Alarming New Study Predicts Dangerous Sea Level Rise to Occur in Decades, Not Centuries
A new scientific study, released to the media Tuesday by the European Geoscience Union’s Journal of Atmospheric and Physics, has major media sources reporting “alarming” study predictions of sea level rise and extreme weather from global warming, “much faster” than the rate of rise predicted in the most recent report by IPCC scientists. The world’s governments are being urged to “speed up the transition to carbon-free energy.” (Slate, 3/22/16)
Last year was the hottest on record. This January was the hottest on record. This February was the hottest on record — when the northern hemisphere breached 2 degrees of average warming for the first time in human history. “Our planet’s temperature just reached a terrifying milestone.” (Slate, 3/12/16)
The study uses climate simulations, paleoclimate data and modern observations to infer that continued high fossil fuel emissions will cause a slowdown and eventually shutdown the Atlantic Meridional Overturning Circulation and the Southern Meridional Oceanic Circulation, resulting in an increase in powerful storms and nonlinear sea level rise, rising up to several meters in 50–150 years.

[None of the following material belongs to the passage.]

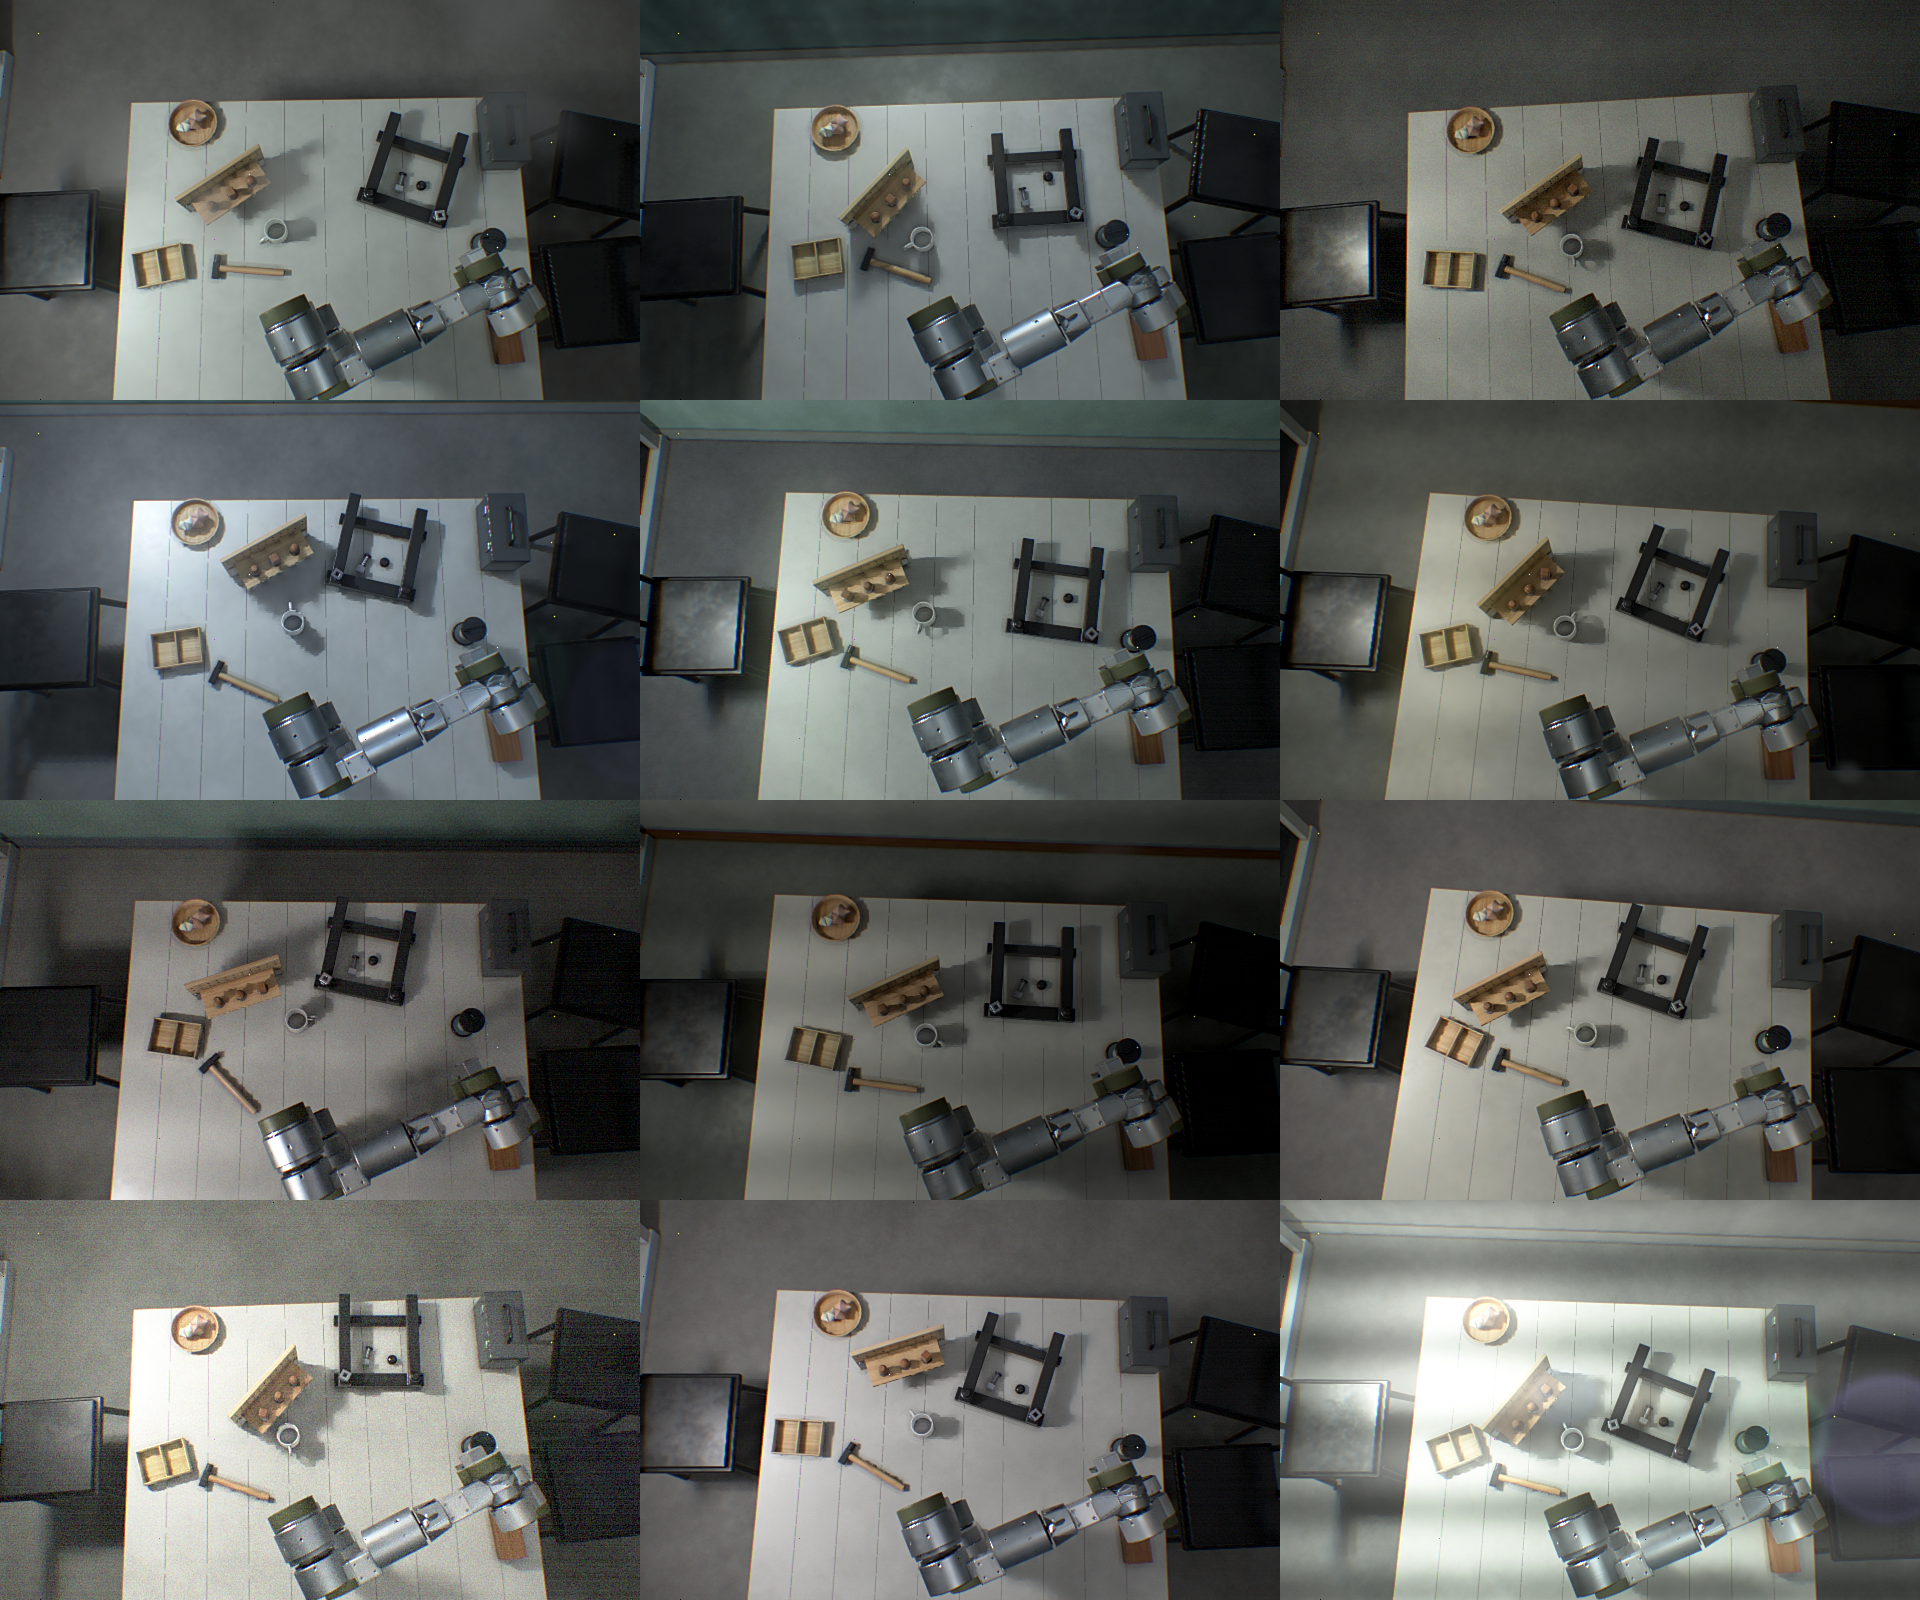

The meridional overturning circulation is a system of surface and deep currents encompassing all ocean basins. It transports large amounts of water, heat, salt, carbon, nutrients and other substances around the globe, and connects the surface ocean and atmosphere with the huge reservoir of the deep sea. The circulation of ocean water has been found to play a central role in climate and climate variability. Historically, the focus of research has been on the North Atlantic Basin, a primary site where water sinks from the surface to depth, triggered by loss of heat, and therefore buoyancy, to the atmosphere. A key part of the overturning puzzle, however, is the return path from the interior ocean to the surface through upwelling in the Southern Ocean. This return path is largely driven by winds. It has become clear over the past few years that the importance of Southern Ocean upwelling for our understanding of climate rivals that of North Atlantic downwelling, because it controls the rate at which ocean reservoirs of heat and carbon communicate with the surface.
The authors of the new study claim that the United Nations Intergovernmental Panel on Climate Change (IPCC) “missed” reporting on these important changes in their latest IPCC report, which the 18 authors of the new study underestimates ice sheet melt and the IPCC’s models are too insensitive to accurately account for ocean waters mixing.
In a video abstract: “Ice melt, Sea Level Rise and Superstorms”, lead author and climate scientist Dr. James Hansen states that evidence from paleoclimate data, climate modeling, and modern observations show that the maximum level of global warming that was set at the Paris Climate Summit meetings in early December 2015 of 2°C global warming to be “highly dangerous” and that “We have a climate emergency and must slash CO2 emissions ASAP or irreparable harm to the climate will be done for succeeding generations”.